A Roster You Cannot Read Is a Raid You Will Not Win
Transformers Earth Wars alliance combat demands roster decisions made fast: which bots go in the wave, what ability levels are currently active, which units are maxed and which are mid-upgrade. A competitive alliance leader pulling 15 bots for a raid does not have the cognitive bandwidth to hold every unit's current DPS, health pool, and range classification in working memory while simultaneously coordinating attack waves in the alliance chat.
The roster database is the answer. Not a screenshot gallery that requires opening each image individually — a filterable, sortable record per bot where the combat-relevant data is visible in a single view.
The Combat Numbers That Determine Wave Composition
The Damage (DPS) field captures the bot's damage output at current level, not the theoretical max. This distinction matters because a maxed 3-star Grimlock has a different DPS profile than an in-progress 4-star unit that is currently sitting at lower star deployment. The Power field combines power plus level into a single numeric indicator — the in-game composite that determines your team power score for matchmaking and base defense assignments.
Health is the other half of the attritional calculation. A high-DPS Gunner with a fragile health pool may be less useful in sustained ground combat than a Warrior with moderate DPS and a deep health pool that survives the defensive turret rotation long enough to reach the nexus. The Speed field adds the third variable: a fast Air unit can close ground before defenses rotate, but a slow AoE bot needs a clear engagement window that faster units create.
The Range field is where the tactical nuance lives. Long-range Gunners engage from outside most defensive perimeters. Short-range Warriors need to be within melee distance. Understanding the range profile of each unit in your roster before composition is not optional at the competitive alliance level.
Ability Levels and the Maxed Flag
The Ability Level field tracks the current upgrade state of the bot's special ability, separate from overall power. A bot at Class 4 with an Ability Level of 1 is fundamentally underperforming its potential. The Maxed boolean tells you immediately which units are at ceiling without scanning through individual entries. Filter on Maxed = false and sort by Power — that is your priority upgrade list.

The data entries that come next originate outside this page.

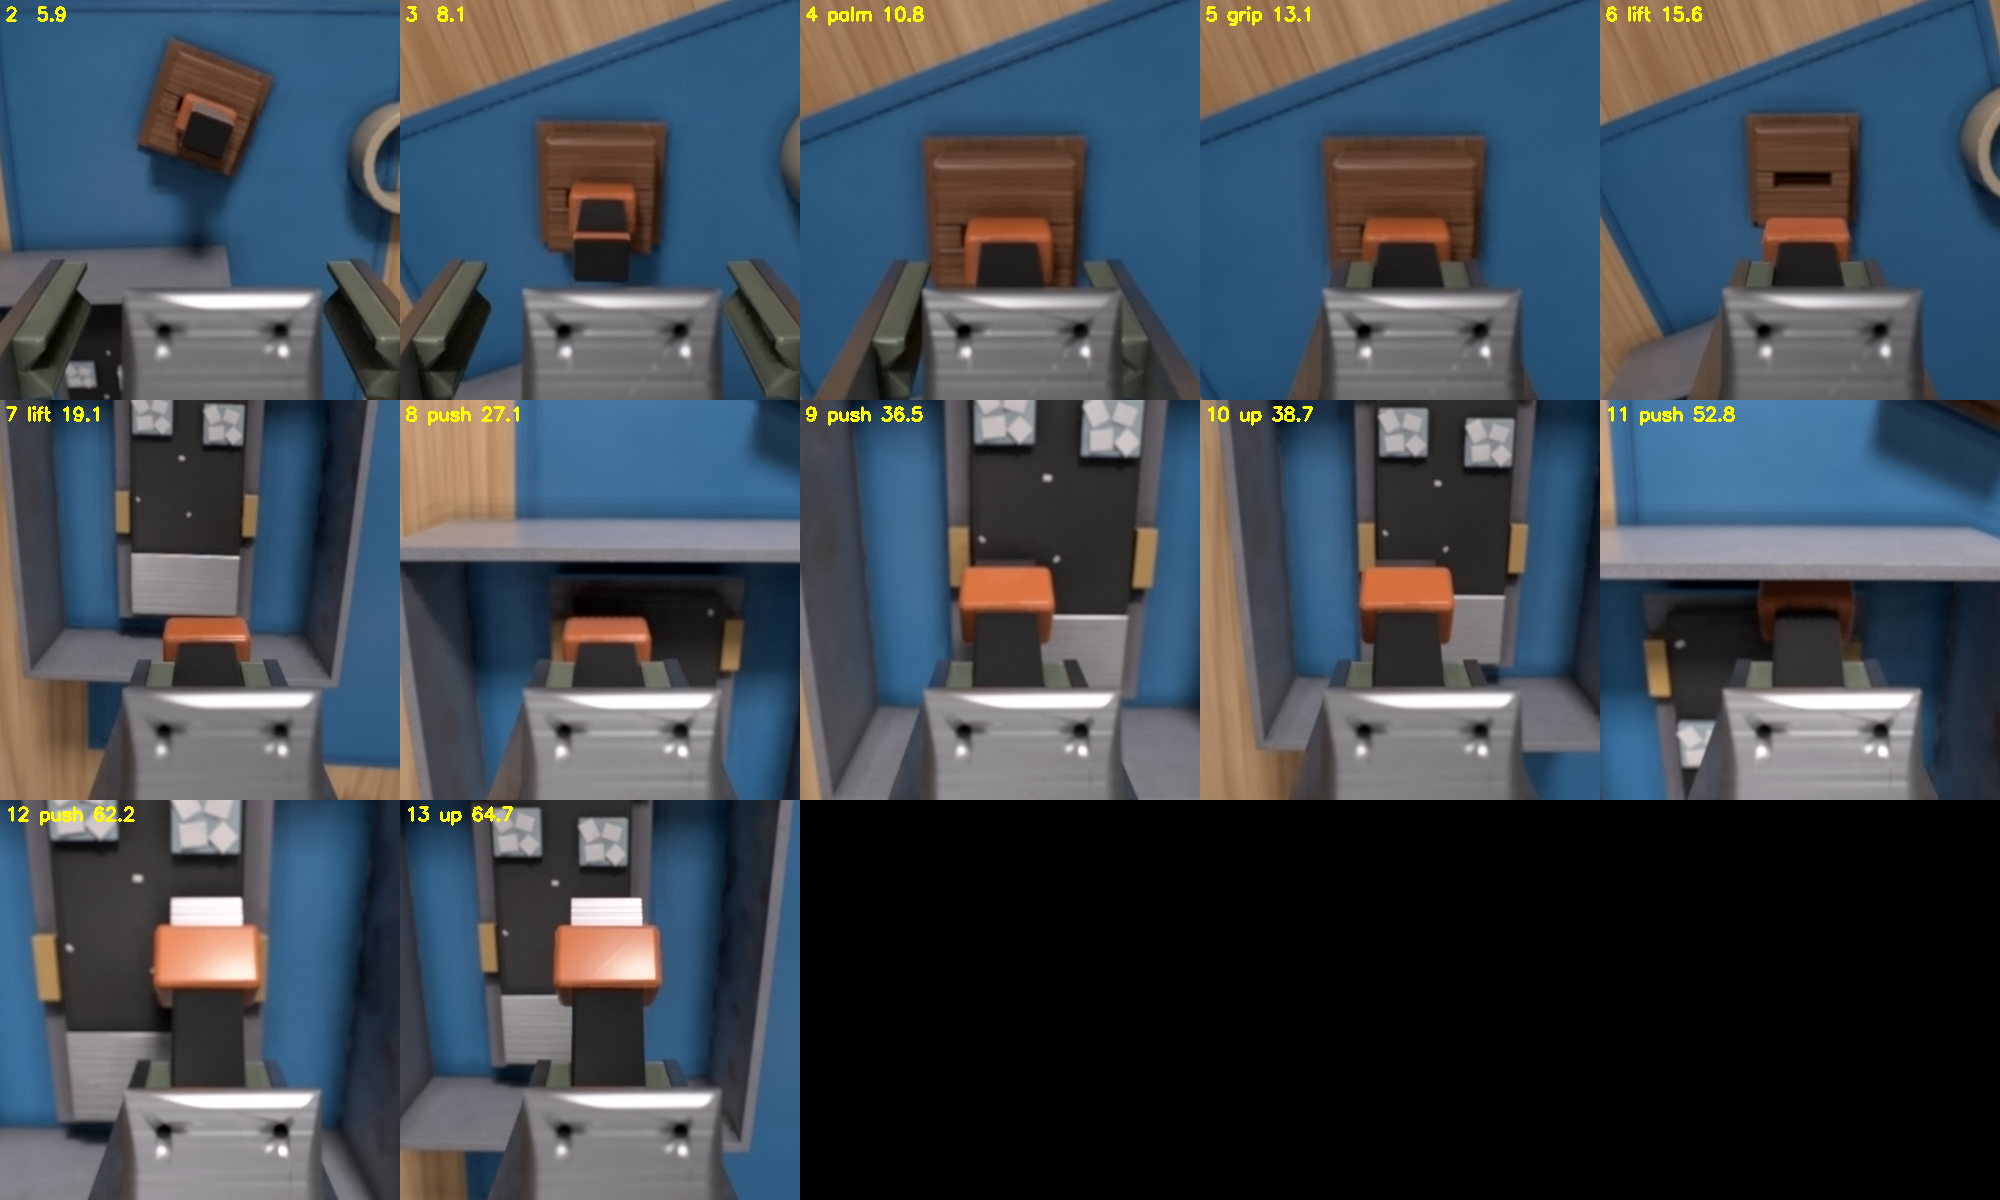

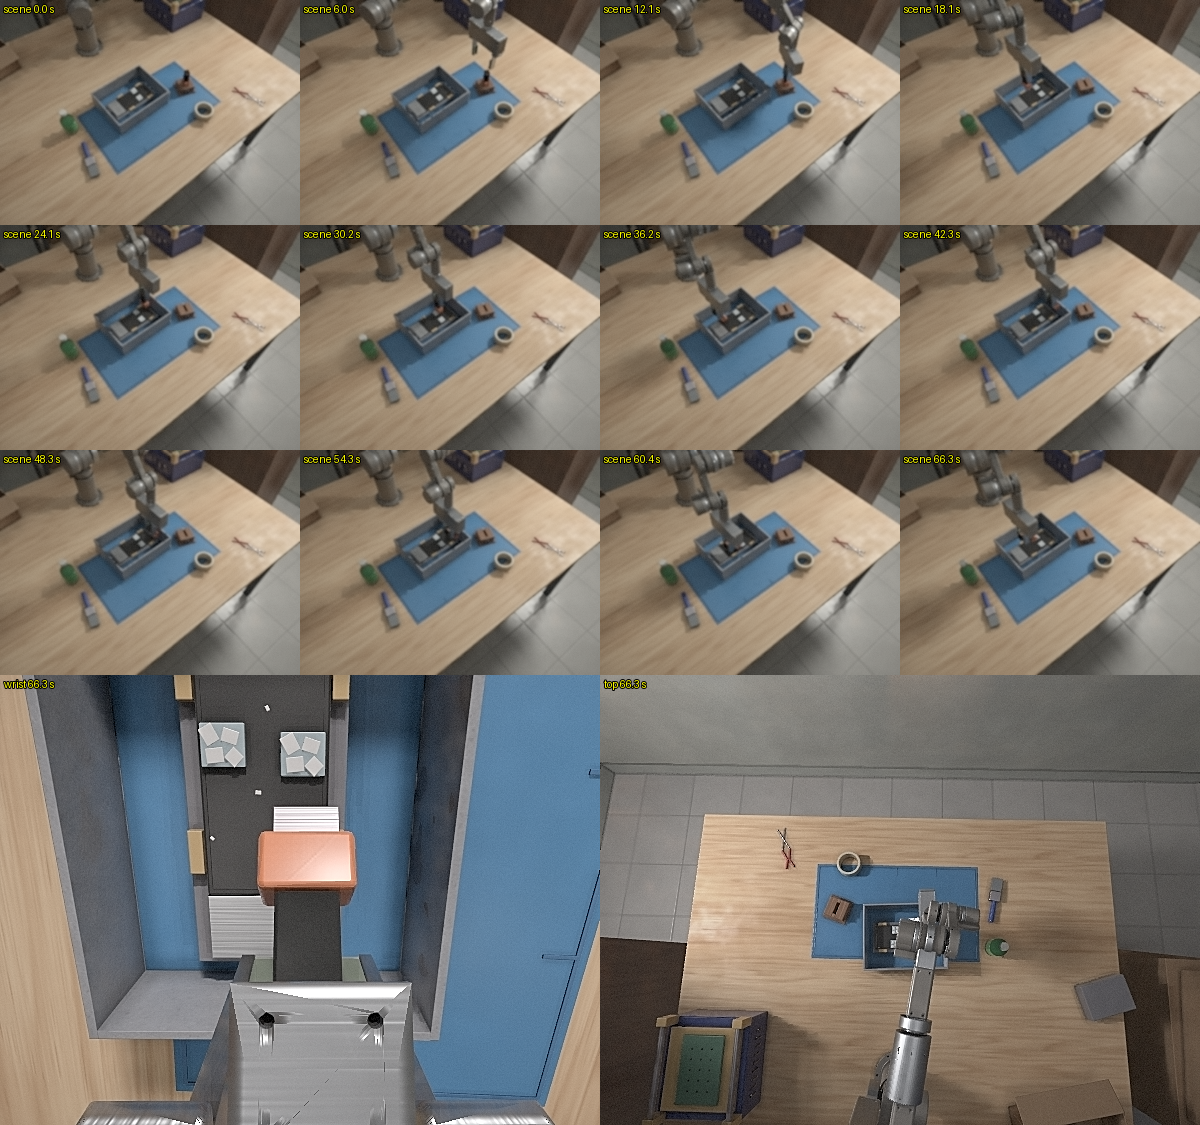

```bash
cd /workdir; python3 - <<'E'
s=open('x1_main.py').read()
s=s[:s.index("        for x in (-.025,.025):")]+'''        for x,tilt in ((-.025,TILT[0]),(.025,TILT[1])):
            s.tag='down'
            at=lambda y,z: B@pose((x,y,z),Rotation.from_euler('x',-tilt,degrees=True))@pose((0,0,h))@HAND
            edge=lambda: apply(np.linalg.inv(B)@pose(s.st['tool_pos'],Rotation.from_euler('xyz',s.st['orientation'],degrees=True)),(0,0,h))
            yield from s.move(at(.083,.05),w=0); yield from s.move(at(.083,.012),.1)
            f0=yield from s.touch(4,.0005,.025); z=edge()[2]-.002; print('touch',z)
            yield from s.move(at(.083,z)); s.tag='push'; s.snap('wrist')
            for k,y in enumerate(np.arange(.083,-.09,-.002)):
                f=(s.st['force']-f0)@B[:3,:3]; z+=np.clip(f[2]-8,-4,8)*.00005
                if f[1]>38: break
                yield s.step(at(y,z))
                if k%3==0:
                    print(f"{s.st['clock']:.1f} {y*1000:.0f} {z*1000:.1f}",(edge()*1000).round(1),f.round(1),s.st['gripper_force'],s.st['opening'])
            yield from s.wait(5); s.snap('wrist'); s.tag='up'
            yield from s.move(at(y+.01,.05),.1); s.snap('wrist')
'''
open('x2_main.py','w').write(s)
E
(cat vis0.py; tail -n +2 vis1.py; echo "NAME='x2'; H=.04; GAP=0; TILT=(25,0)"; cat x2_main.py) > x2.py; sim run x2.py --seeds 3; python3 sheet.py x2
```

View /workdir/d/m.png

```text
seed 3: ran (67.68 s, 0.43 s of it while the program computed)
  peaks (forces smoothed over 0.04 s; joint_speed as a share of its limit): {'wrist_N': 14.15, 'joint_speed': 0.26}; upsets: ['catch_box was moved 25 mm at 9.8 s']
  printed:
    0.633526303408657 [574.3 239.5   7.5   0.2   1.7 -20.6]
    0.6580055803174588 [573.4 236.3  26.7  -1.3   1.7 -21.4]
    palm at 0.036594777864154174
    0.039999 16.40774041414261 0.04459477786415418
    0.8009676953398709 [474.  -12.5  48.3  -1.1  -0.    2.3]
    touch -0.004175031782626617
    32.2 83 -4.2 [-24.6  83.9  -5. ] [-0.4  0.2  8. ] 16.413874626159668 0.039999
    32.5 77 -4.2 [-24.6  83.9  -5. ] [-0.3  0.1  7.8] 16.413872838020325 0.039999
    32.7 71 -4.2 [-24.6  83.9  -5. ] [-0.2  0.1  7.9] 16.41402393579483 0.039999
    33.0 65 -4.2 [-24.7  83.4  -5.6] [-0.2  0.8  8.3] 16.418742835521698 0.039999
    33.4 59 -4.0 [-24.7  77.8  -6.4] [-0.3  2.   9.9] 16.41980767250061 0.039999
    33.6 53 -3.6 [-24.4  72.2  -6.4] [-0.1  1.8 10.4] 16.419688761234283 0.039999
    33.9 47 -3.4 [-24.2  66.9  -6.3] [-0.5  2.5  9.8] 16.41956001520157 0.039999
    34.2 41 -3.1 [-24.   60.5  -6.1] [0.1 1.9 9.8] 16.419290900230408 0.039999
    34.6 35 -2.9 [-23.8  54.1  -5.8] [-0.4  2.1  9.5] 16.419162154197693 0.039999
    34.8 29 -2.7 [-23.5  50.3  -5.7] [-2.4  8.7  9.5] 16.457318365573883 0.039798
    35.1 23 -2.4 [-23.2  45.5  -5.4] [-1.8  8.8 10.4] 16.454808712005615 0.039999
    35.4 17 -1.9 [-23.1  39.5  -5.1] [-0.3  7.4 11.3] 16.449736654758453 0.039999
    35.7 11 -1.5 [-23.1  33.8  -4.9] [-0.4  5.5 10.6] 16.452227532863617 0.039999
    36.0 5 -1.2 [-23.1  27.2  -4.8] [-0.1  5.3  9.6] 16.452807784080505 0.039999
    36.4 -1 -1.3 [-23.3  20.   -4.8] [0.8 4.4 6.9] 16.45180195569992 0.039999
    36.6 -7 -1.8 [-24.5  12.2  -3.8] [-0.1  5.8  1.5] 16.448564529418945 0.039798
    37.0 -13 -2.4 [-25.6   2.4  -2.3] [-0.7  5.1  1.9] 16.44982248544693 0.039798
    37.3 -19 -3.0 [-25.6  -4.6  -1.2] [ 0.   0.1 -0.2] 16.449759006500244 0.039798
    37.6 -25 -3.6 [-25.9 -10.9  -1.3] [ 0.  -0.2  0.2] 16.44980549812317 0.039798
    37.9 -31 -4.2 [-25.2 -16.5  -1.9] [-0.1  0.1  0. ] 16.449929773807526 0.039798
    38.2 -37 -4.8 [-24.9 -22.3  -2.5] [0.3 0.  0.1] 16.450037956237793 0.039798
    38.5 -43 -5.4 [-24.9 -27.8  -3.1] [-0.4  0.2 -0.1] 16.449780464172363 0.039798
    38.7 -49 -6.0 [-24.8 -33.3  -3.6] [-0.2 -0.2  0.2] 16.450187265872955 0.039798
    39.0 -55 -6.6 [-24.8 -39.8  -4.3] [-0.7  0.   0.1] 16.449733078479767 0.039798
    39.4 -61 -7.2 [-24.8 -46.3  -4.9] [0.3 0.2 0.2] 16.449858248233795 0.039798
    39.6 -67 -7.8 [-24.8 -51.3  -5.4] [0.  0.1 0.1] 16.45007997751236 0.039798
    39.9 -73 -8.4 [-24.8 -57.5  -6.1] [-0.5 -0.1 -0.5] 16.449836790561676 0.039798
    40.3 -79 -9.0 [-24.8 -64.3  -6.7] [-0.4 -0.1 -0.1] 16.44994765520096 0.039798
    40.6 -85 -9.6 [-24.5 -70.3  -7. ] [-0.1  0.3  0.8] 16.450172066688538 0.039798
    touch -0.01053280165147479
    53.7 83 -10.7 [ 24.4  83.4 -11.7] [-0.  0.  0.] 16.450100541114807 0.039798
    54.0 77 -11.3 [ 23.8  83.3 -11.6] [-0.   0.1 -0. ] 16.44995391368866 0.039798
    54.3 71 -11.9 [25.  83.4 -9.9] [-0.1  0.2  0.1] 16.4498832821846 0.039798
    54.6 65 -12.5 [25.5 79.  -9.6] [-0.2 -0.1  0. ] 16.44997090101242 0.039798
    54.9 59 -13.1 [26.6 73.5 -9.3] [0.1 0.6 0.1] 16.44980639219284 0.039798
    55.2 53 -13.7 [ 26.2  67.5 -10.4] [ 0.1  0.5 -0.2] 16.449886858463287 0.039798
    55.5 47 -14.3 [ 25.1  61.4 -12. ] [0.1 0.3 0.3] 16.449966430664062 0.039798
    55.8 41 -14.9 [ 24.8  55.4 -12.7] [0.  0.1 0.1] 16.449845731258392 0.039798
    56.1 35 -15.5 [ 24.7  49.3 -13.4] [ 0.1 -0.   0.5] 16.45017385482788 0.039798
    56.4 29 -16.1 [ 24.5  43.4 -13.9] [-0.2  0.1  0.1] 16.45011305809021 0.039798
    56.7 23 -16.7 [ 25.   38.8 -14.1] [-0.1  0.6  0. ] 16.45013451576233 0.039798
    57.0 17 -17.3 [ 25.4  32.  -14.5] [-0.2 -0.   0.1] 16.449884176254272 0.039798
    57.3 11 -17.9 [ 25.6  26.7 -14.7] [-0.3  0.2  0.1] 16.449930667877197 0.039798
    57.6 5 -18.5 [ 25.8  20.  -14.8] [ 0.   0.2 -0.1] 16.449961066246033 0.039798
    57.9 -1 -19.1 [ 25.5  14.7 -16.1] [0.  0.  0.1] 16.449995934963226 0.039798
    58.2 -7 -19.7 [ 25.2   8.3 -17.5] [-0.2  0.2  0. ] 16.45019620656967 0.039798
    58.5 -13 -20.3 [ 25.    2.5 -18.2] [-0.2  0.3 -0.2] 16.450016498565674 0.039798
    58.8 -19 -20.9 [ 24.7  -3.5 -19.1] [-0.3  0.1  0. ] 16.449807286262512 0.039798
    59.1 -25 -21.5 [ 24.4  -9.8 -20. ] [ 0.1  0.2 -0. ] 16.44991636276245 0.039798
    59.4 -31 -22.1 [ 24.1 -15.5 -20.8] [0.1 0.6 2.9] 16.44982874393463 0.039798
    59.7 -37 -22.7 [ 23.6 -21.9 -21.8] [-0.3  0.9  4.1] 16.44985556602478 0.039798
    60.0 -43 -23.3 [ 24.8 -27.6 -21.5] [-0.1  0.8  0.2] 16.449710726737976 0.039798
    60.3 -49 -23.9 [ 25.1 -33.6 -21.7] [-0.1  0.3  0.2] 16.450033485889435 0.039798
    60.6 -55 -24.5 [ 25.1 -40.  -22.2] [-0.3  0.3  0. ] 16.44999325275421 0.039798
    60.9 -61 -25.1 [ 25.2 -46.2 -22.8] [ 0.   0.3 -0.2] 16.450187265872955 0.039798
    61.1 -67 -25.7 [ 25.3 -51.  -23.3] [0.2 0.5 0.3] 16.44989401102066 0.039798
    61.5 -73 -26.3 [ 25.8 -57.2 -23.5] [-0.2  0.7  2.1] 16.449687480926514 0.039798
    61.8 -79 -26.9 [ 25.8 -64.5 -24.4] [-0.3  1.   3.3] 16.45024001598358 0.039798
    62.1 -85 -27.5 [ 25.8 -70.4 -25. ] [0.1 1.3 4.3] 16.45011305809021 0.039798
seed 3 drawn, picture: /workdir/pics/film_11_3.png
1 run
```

The Abilities field carries the specific ability descriptions: what the ability does, its cooldown behavior, its interaction with specific defensive building types. This is the context that turns a roster database into a tactical reference. Knowing that a specific bot's ability bypasses shield generators informs wave composition against shield-heavy bases.
The Class field runs 1–5 stars. A five-star maxed Warrior is a different asset from a two-star maxed Warrior, and both are different from an in-progress three-star. The class filter lets you quickly isolate your five-star roster for priority raid deployment while tracking the development status of lower-class units.
The BIO field carries faction lore and mode descriptions. The Bot Mode and Alt Mode photo fields display the unit's two visual states. These are not combat-critical, but in a collection database that you also use to track character acquisition completeness — knowing which Decepticons you are still missing from a full faction lineup — the visual reference per unit is the fastest identification method when scanning the alliance roster against your own records.